The newest addition to this list might not have the budget of some of the well-known disaster flicks, but it has the atmosphere and the tension to make up for it. While not heavy on gigantic disaster scenes, the allusion to destruction raises the stakes and keeps the viewers on edge. There is ham but very little cheese in this film, which works for what it is trying to achieve. This is an edge of your seat thriller and it gets your blood rolling, harkening back to what made the doomsday disaster films of yonder years so appealing to crowds of viewers. It’s a shame the pandemic prevented this one from wide theatre distribution, instead forcing it straight to Amazon Prime. This one may age better, but to avoid recency bias, I’m placing this one in a safe spot.
4. Knowing
In the ’50s a little girl who hears voices predicts massive catastrophes, and in the present day, only Nicholas Cage realizes it. This film lays the absurdities on thick. We are treated to Nicholas Cage acting bonkers in a film replete with sublimely destructive scenes including planes falling from the sky, and a solar flare engulfing the earth. The death toll is high in this one.
This film is so thematically chaotic it seems like an algorithm spat it out and I love every minute of it. People hate the batshit bonkers ending (SPOILER ALERT alien angels turn Nick Cage’s son and his friend into a new Adam and Eve, saving them from the earth’s destruction by depositing them on an Edenic planet).

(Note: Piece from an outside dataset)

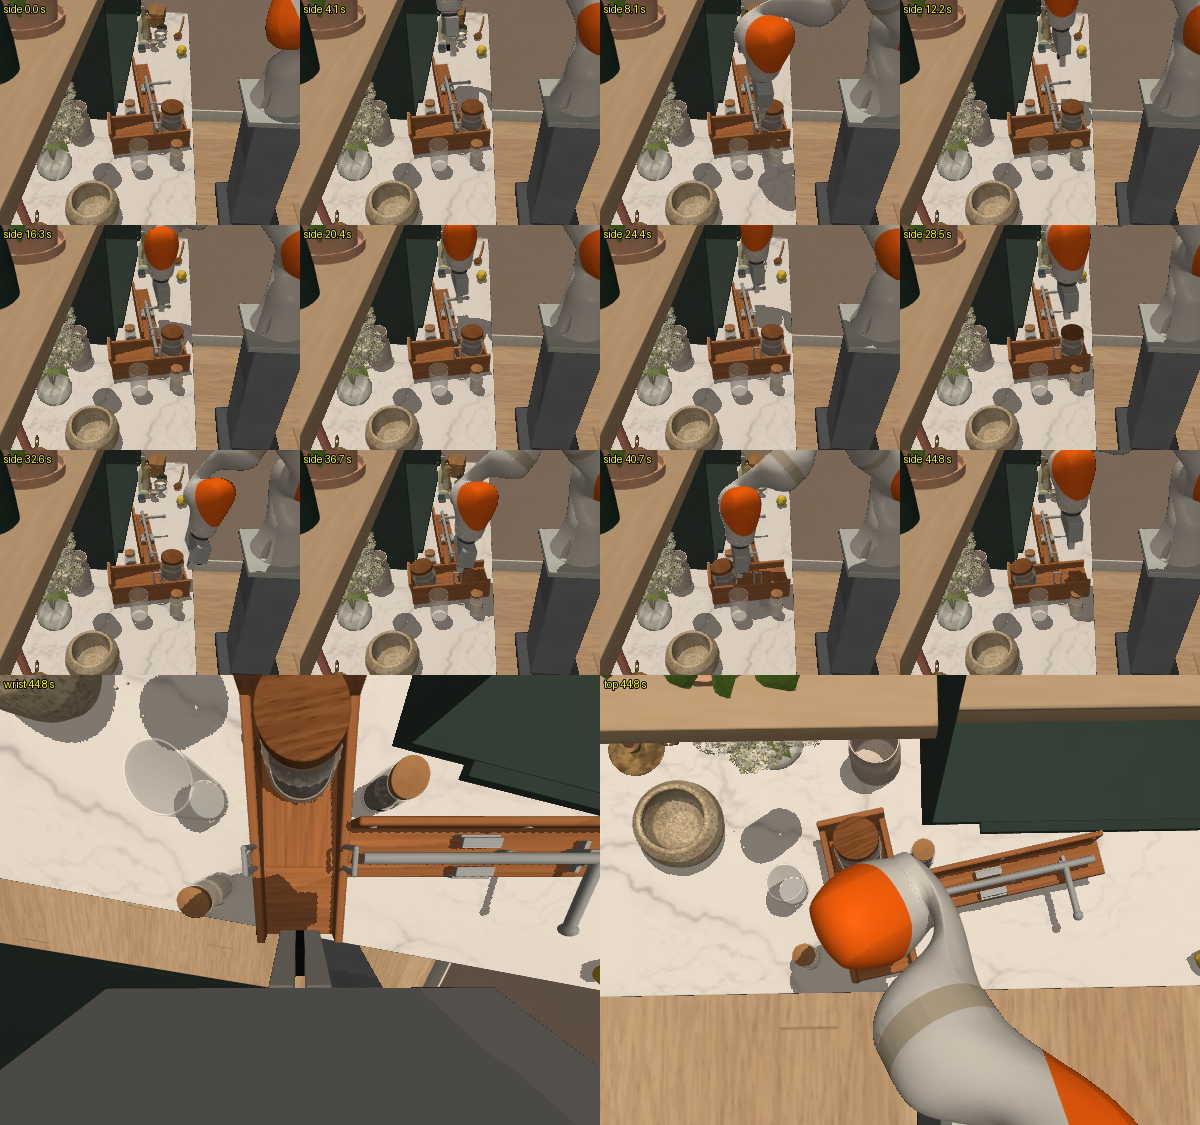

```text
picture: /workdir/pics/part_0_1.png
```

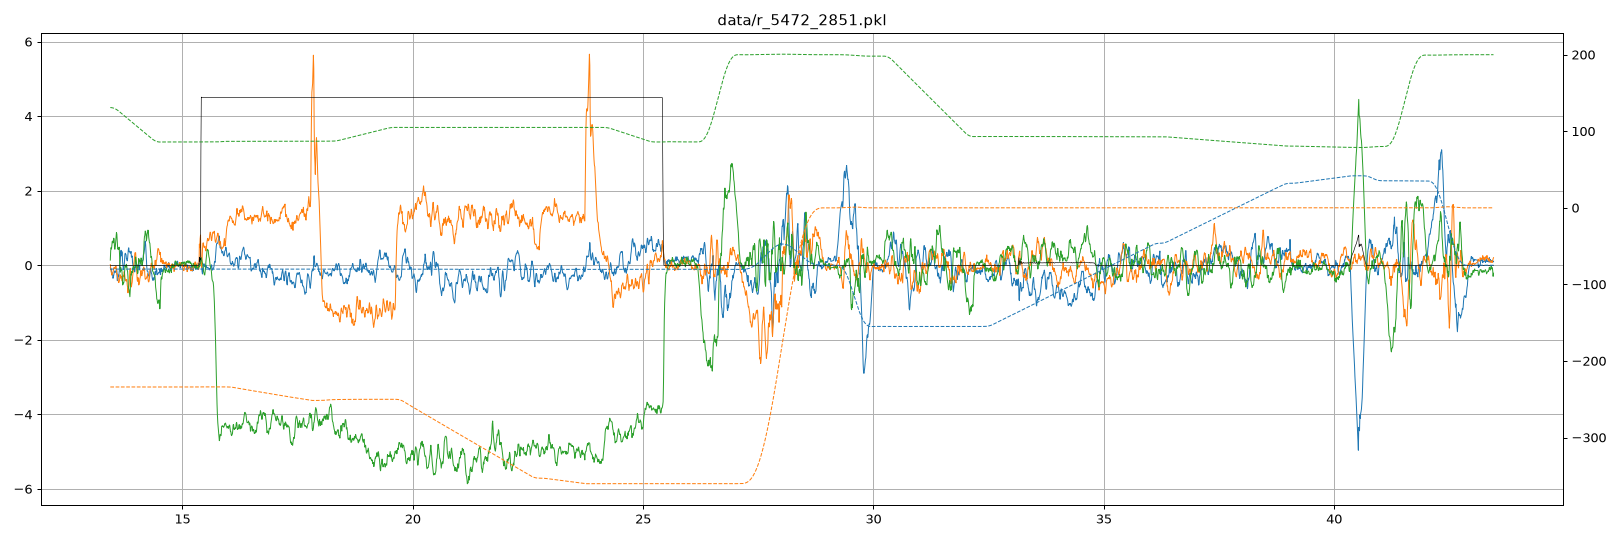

As someone who revels in bad and cheesy disaster flicks, I’m all for this wild 180. The aliens get a pass in this one since they don’t dominate the film’s content.
3. 2012
A temperature increase in the earth’s core causes natural disasters to decimate the earth as John Cusack tries to save his family from one threat after another, as predicted by a Mayan prophecy (but not really).
The hype for 2012 was huge, and audiences had high expectations for this film. Director Roland Emmerich was certainly no amateur, having directed previous disaster films The Day After Tomorrow and Independence Day. There are attempts at plot here, but none of it matters. This film is all spectacle and it barely tries to hide it, with what are probably the most bombastic, over-the-top disaster scenes in any film to date, including Los Angeles collapsing into the earth as a plane narrowly escapes and an immense volcanic eruption.
2. The Day After Tomorrow
Global warming threatens life on earth with an immensely devastating climate catastrophe. Resident expert Dennis Quaid tries to warn everyone, but it’s too late. As the Earth freezes, he must try to find his son (played by Jake Gyllenhaal).
This one stands out from the rest of the crop. Rather than a comet, it is the inescapable disaster of climate change that obliterates the earth with mega tornadoes, tsunamis and global freeze. This one has one of my favourite disaster scenes of all time, a giant tsunami engulfing New York City. Sure, we’ve seen this before, but no one does it better than director Roland Emmerich.
1. Deep Impact
On the surface, the concept is almost identical to Armageddon. A giant comet threatens to destroy the earth, but the world fights back. But there is so much more beneath the surface.
Released the same year as Armageddon, Deep Impact had a pretty shallow impact at the box office. In the years since, it’s almost been forgotten, not holding the same place in the cultural imagination as Armageddon, but I would argue for it is a far superior film. There are multiple compelling storylines, the edge of your seat thrills, and disaster scenes that were the crème de la crème when the film was released. The all-star cast (Robert Duvall, Elijah Wood, Morgan Freeman, Vanessa Redgrave) brings some great performances to the table. While the film has its share of ham, the well-developed subplots pull at the heartstrings. This female-directed (Mimi Leder) doomsday disaster film also features Téa Leoni as an MSNBC journalist, in what is the strongest female-dominant storyline in any doomsday disaster flick. This one has it all, including a terrifying scene of a tsunami swallowing New York City.